When assembling the planar antenna according to the present invention, the characteristics of the individual microstrip antennas can be measured or tested so as to be adjusted to predetermined characteristics before assembly. Individual antenna elements can also be adjusted independently. Further, the directional characteristics can be changed by changing the distance between the antenna elements.

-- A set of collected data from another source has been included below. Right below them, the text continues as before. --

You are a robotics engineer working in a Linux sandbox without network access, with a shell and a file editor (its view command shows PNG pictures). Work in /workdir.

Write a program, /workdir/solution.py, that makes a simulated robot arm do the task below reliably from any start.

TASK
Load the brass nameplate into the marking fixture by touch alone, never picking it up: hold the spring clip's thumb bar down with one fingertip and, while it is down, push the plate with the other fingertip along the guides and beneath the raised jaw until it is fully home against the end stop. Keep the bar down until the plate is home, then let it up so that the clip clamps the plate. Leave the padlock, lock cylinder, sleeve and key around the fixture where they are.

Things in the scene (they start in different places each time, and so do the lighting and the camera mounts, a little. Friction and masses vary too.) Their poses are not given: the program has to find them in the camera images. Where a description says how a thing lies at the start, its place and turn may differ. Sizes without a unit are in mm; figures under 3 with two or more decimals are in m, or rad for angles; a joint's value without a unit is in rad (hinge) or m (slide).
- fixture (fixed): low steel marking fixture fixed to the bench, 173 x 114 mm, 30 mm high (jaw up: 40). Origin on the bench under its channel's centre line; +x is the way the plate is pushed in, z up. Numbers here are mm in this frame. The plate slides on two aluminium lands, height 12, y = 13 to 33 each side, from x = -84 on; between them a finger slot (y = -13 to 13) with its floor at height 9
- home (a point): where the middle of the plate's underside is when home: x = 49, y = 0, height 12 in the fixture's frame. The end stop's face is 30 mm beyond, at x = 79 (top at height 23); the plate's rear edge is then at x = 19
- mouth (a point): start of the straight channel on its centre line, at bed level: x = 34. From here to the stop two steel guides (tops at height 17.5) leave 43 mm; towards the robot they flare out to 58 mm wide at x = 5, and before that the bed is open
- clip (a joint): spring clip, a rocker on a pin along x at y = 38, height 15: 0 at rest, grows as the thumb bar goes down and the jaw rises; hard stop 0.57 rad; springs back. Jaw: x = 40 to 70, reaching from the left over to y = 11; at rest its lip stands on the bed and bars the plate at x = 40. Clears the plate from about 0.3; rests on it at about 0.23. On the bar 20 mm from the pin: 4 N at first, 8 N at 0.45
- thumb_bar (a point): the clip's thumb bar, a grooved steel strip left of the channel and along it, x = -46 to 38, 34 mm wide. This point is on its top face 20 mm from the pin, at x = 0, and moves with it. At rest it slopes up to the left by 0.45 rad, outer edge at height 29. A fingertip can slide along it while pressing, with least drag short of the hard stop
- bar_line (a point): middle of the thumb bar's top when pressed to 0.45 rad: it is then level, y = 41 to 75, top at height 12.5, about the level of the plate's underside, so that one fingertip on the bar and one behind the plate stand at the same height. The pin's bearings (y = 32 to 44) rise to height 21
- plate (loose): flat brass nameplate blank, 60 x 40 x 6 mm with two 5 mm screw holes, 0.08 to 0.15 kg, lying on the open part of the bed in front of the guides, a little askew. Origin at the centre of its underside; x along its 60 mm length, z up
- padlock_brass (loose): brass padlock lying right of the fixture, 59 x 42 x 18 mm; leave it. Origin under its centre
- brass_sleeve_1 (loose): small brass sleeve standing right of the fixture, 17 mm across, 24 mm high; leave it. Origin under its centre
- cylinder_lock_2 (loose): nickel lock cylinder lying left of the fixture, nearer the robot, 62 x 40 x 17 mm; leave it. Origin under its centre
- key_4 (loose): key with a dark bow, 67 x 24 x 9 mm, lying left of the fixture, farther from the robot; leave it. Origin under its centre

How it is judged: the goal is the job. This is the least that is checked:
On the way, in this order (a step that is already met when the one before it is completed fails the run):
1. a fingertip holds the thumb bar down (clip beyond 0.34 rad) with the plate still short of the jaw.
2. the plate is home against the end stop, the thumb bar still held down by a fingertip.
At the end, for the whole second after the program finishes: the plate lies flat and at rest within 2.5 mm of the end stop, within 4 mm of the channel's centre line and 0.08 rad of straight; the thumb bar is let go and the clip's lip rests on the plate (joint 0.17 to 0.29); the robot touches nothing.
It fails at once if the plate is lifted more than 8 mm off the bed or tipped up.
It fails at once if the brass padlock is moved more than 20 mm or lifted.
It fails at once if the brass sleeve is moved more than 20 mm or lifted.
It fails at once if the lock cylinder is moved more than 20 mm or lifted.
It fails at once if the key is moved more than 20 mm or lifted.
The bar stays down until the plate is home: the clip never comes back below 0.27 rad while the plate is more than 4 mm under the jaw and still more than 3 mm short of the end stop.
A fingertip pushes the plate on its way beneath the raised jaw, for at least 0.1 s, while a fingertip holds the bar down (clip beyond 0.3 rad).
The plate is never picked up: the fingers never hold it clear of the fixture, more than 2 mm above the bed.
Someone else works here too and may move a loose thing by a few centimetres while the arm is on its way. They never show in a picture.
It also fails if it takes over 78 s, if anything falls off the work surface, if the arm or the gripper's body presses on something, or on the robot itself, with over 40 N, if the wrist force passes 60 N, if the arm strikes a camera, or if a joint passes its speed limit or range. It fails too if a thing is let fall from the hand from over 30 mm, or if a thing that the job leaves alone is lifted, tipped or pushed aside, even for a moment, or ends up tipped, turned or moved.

The metal plate disposed opposite to the printed wiring board becomes a part of the case, and also acts as a reflection plate that also serves as a shield for unnecessary radiation generated by the mismatch of the power supply pattern of the printed wiring board. It does not affect the radiation characteristics from the pattern.

[0018]

According to the present invention, the parts other than the antenna element can be completed with an inexpensive double-sided printed circuit board, the cost of the planar antenna can be greatly reduced, and the size of the power supply pattern is small and the size is small. Can be realized. In addition, since the characteristics of the microstrip antenna can be inspected, measured, adjusted, and then mounted on a printed circuit board, it is easy to assemble the planar antenna as designed, and the number of adjustment steps after assembly is unnecessary. Since the power supply conductor pattern of the printed circuit board is sandwiched between the metal plate and the ground conductor, unnecessary radiation can be prevented, and a planar antenna with stable characteristics can be obtained.

[0019] Furthermore, with a simple structure in which the female screw is fixed to the metal plate, the female screw can be fixed only by screwing it into the male screw, and the installation place is less restricted. In addition, it is easy to attach the camera to a movable support such as a tripod for a camera, and it is also easy to install the camera while adjusting the direction so as to maximize the directivity.

[Brief description of the drawings]

FIG. 1 is a plan view showing an embodiment of the present invention.

FIG. 2 is a front view showing an embodiment of the present invention.

FIG. 3 is a perspective view showing another embodiment of the present invention.

[Explanation of symbols]

 30: Planar antenna 11: Printed wiring board 13: Microstrip antenna 34: Tripod 15: Metal plate 36: Head 17, 37: Coaxial line 19: Female screw 20: Radome

──────────────────────────────────────────────────続 き Continued on the front page (51) Int.Cl. ⁶ Identification code FI H01Q 21/06 H01Q 21/06

Claims (3)

[Claims] 1. A power supply pattern extending from a coaxial line power supply point to a power supply point of a plurality of antenna elements on one surface, a power supply substrate having a conductor ground pattern on an opposite surface, a radiation electrode on a surface of a dielectric substrate, Equipped with a ground electrode on the back, the ground electrode is connected to the ground pattern of the power supply board,
A plurality of antenna elements mounted on the power supply board with the power supply point of the radiation electrode connected to the end of the power supply pattern on the power supply board; a metal plate disposed at a position facing the power supply pattern on the power supply board at an interval; A planar antenna with a female screw attached to a metal plate and opening outward. 2. A feeder pattern of a conductor extending from a coaxial feeder to a feeder of a plurality of antenna elements on one surface, a feeder substrate provided with a grounding pattern of the conductor on an opposite surface, a radiation electrode on a surface of the dielectric substrate, Equipped with a ground electrode on the back, the ground electrode is connected to the ground pattern of the power supply board,
A plurality of antenna elements mounted on the power supply board with the power supply point of the radiation electrode connected to the end of the power supply pattern on the power supply board; a metal plate disposed at a position facing the power supply pattern on the power supply board at an interval; A planar antenna comprising a female screw attached to a metal plate and opening outward, and a radome attached to the metal plate and covering the antenna element and the power supply board. 3. The planar antenna according to claim 1, wherein the female screw is screwable with a male screw of a tripod head for a camera.